Cleaning up farming in Benin and the rest of Africa
It was ten years ago that the BioPhyto company set up business in Benin, with the aim of making farming healthier, both in terms of the food produced and for the farmers cultivating the land. It is a mission supported by Business Partnership Facility, an initiative of the King Baudouin Foundation, with a view to expanding across the continent of Africa and beyond.
The BioPhyto adventure owes its existence above all to Gildas Zodomè and his passion for agriculture. An agricultural engineer with a Doctorate in Environmental Studies, Health and Sustainable Development, this scientist from Benin knew which way his career would go from the moment he began writing his doctoral thesis. He initially worked for the Benin Government as an advisor to farmers and during his various missions his observations further assured him that he was on the right path. As Gildas Zodomè himself explains, “Working as an agricultural advisor and with no other solutions to offer, I used to recommend chemical products and how to use them: fertilizers, pesticides, insecticides and so on. So many products and yet I witnessed every day the harmful effects they were having on the health of the farmers and as well as the consequences related to food poisoning experienced by the people who consumed the crops that had been liberally sprayed with such toxic products. The farmers also told me about how the soil was becoming impoverished.”
Creating a virtuous circle
Gildas Zodomè believed that he had to find other solutions, alternative products based on the knowledge of the elders and the traditional use of plants and residues to fertilize the soils and fight pests. As early as 2011, prototypes were being created and experiments being conducted in controlled environments that produced satisfactory results for the farmers. From here, the first products were approved, and their patents filed shortly afterwards with the OAPI (the African Organisation for Intellectual Property).
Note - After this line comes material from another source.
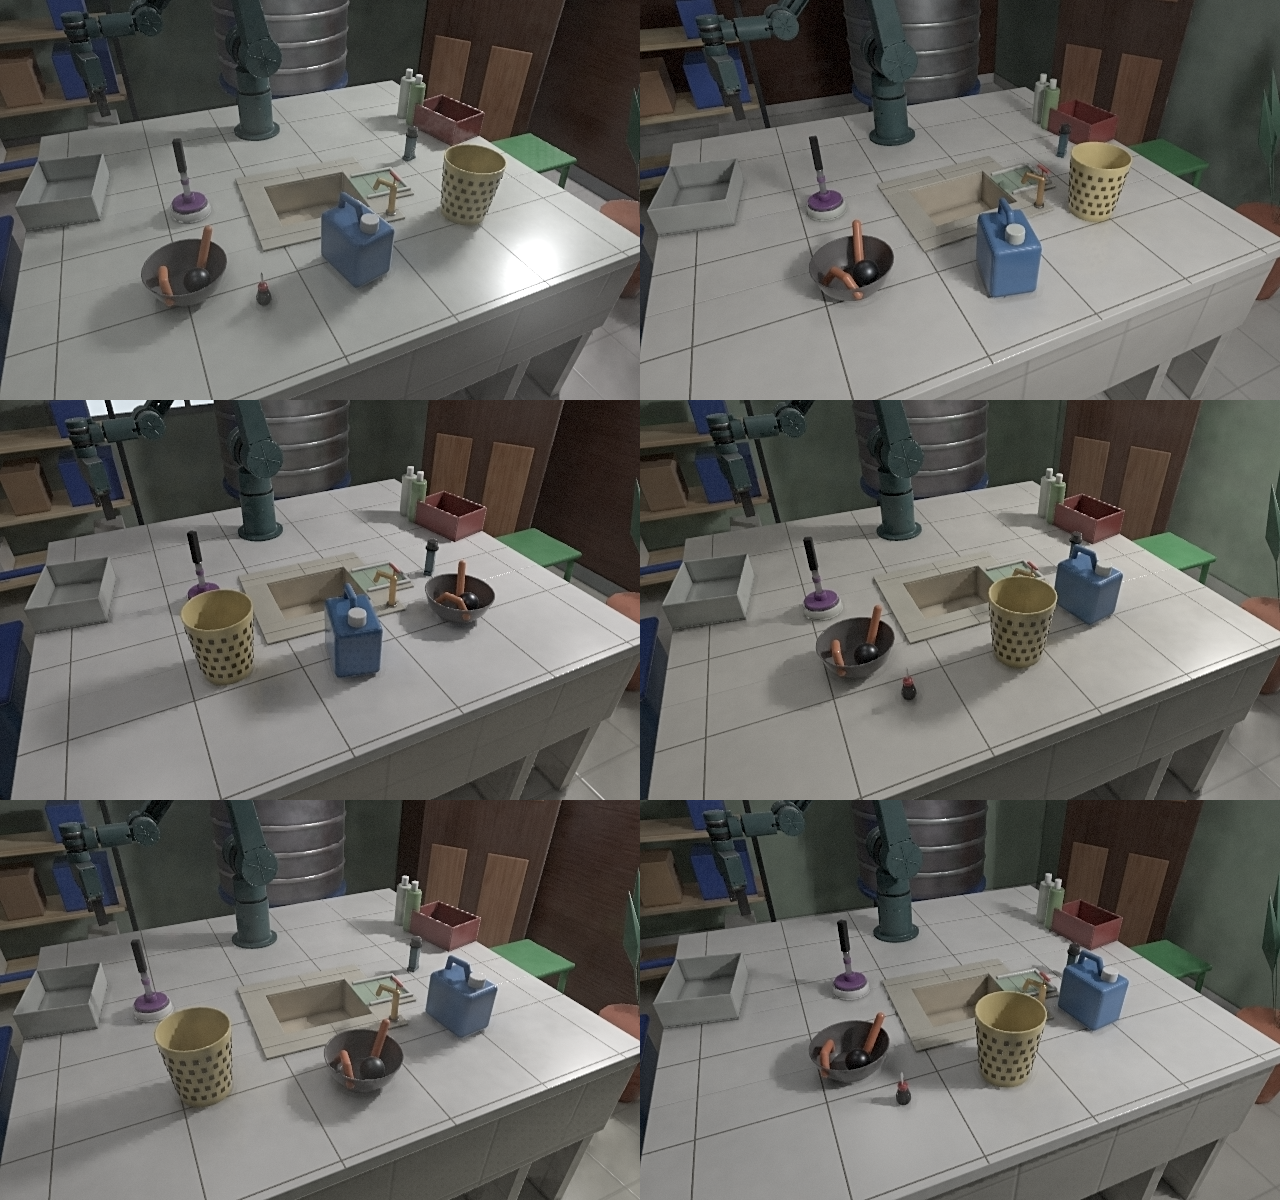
In 2013, the BioPhyto company was set up with several ranges of organic fertilizers and organic pesticides and was approved in 2015. Gildas Zodomè remembers: “One of the raw materials used and which is recommended by the elders is neem or margosa (Azadirachta indica), a tree that grows in the remote and rather poor regions of Benin. So, we got in touch with the village chiefs and recruited some 3,000 young women who were without any real job prospects. We trained them how to harvest the seeds of the neem trees and provided the material necessary for them to do this.” Another recycled resource according to BioPhyto’s principles of the circular economy is transforming agricultural residues from the cultivation of pineapples into compost and organic fertilizer, as well as active carbon enriched with ethylene (TIF Bio).
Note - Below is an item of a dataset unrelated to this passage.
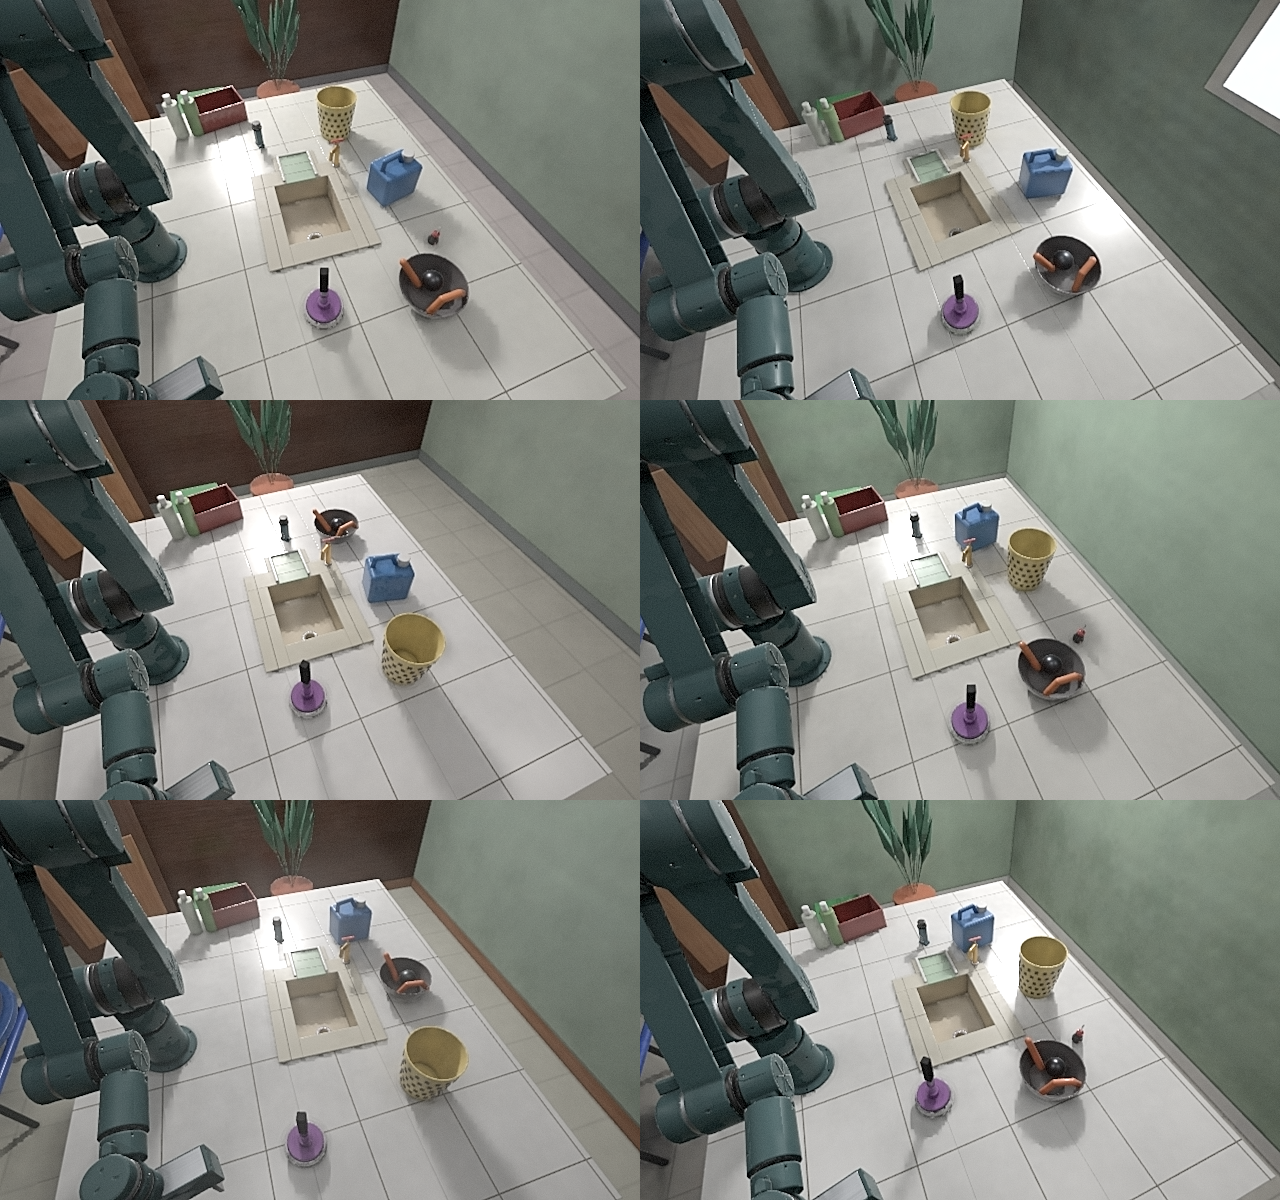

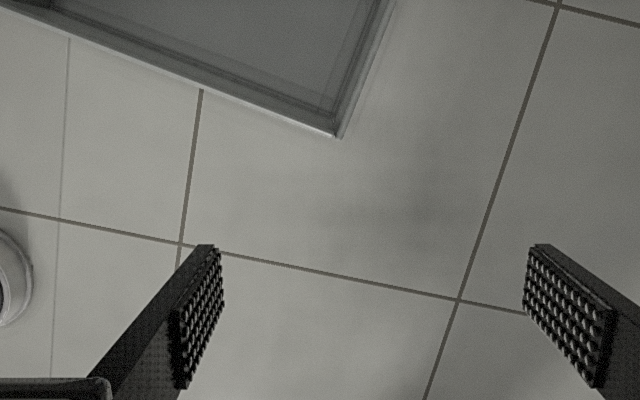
This latter active principle was developed thanks to the Belgian development agency Enabel, together with the Benin Ministry of Agriculture, Livestock and Fisheries. Given the 2022 EU ban on the use of calcium carbide to accelerate the flowering of pineapple plants and the two-year moratorium created in which to find replacement solutions, BioPhyto succeeded in developing an organic product to induce pineapple flowering, with an ECOCERT certification. This made the company one of the only businesses on the international market for organic fertilizers and pesticides to offer approved products. The company’s entire production is also certified ISO 9001 (for quality management) and 14001 (for environmental management).
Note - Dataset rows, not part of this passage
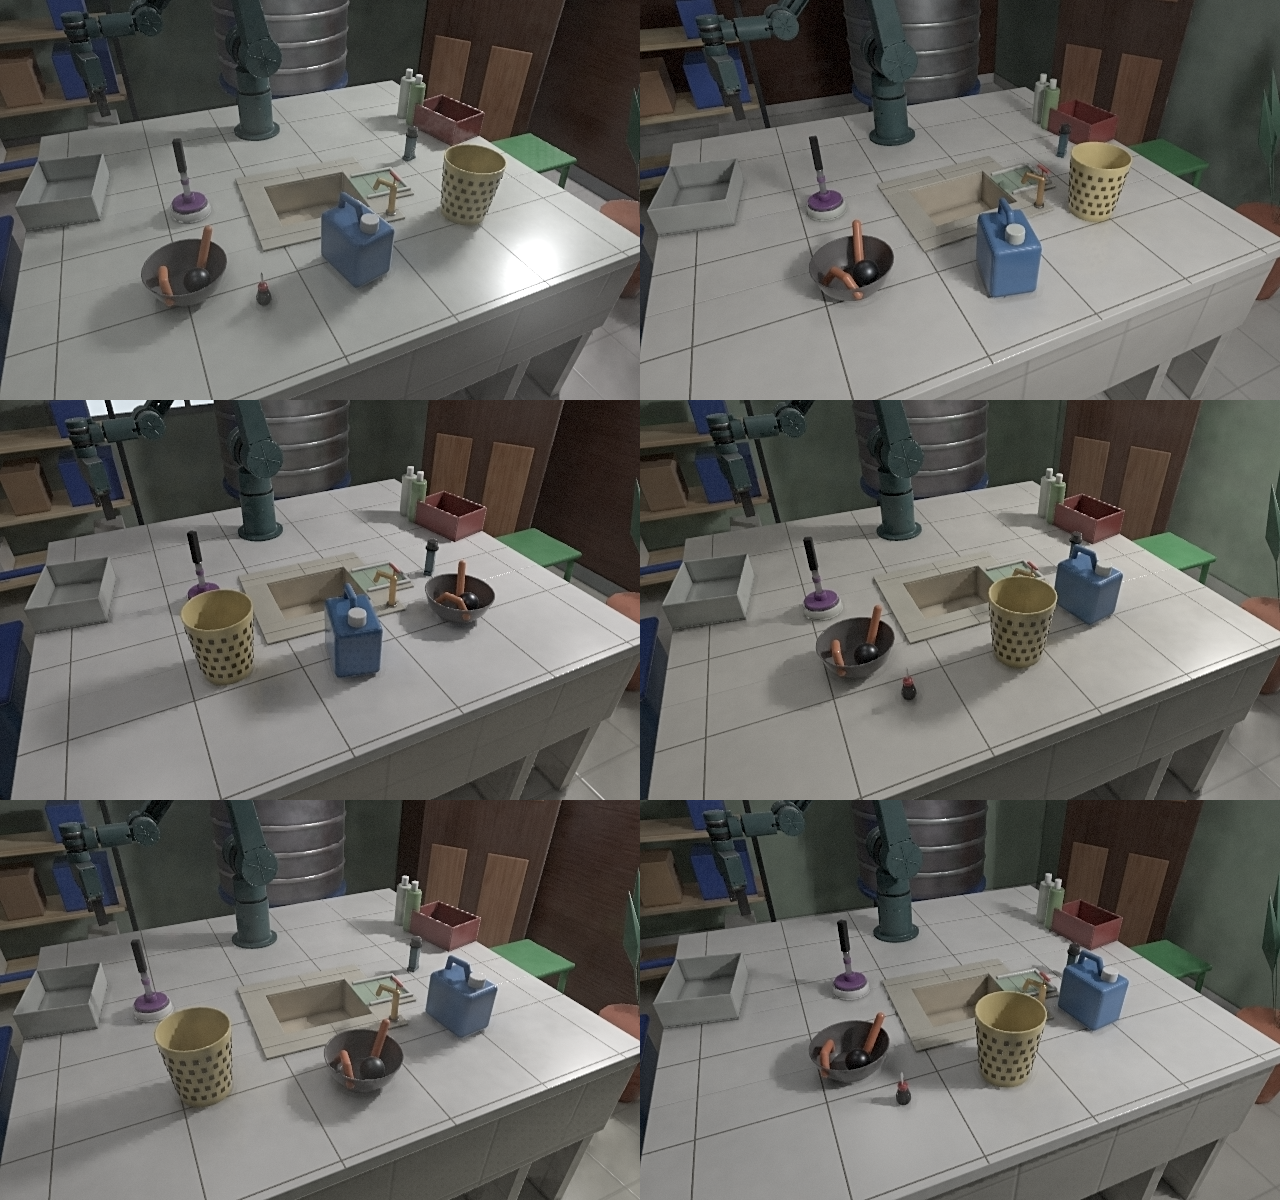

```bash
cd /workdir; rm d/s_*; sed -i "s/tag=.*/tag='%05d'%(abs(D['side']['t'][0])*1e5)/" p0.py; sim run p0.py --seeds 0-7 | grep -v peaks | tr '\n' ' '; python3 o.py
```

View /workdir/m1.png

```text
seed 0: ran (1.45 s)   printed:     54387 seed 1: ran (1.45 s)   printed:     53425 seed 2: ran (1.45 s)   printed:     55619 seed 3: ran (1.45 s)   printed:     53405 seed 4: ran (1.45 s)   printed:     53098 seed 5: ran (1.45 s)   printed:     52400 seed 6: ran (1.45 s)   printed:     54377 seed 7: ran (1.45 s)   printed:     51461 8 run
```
Financial support for growth
It was thanks to Enabel that BioPhyto learned about the possibility of financial support through the Business Partnership Facility (BPF), managed by the King Baudouin Foundation. The BPF supports entrepreneurial initiatives conducted in partnerships between companies and actors from civil society, which contribute to the objectives of sustainable development in countries covered by the programme (one of which is Benin). Projects that are financed by the BPF must demonstrate their social impact and economic viability. “This was an opportunity that BioPhyto was able to seize”, says Gildas Zodomè, “and it enabled the company to benefit from 200,000 euros in financial aid and support. This support also gave confidence to partners working with us and it has enabled us to continue to grow through receiving additional credits.” For example, there has been a loan from the Kampani Investment Fund, in which the King Baudouin Foundation is also one of the founding partners.
Today, BioPhyto is a flourishing business that is recognised thanks to the numerous African and international awards it has received to date. It enjoys a well-established general management, fast and quality production lines, warehouses and it works with public laboratories. It is a company of 50 full-time employees, some forty part-time workers and a network of neem seed pickers. It is also present in Togo and the Ivory Coast, distributes its products in the sub-region and has the ambition to develop on other continents in future years. BioPhyto would also like to disseminate its techniques and know-how in all of the hot countries of Africa where the same raw materials can be found.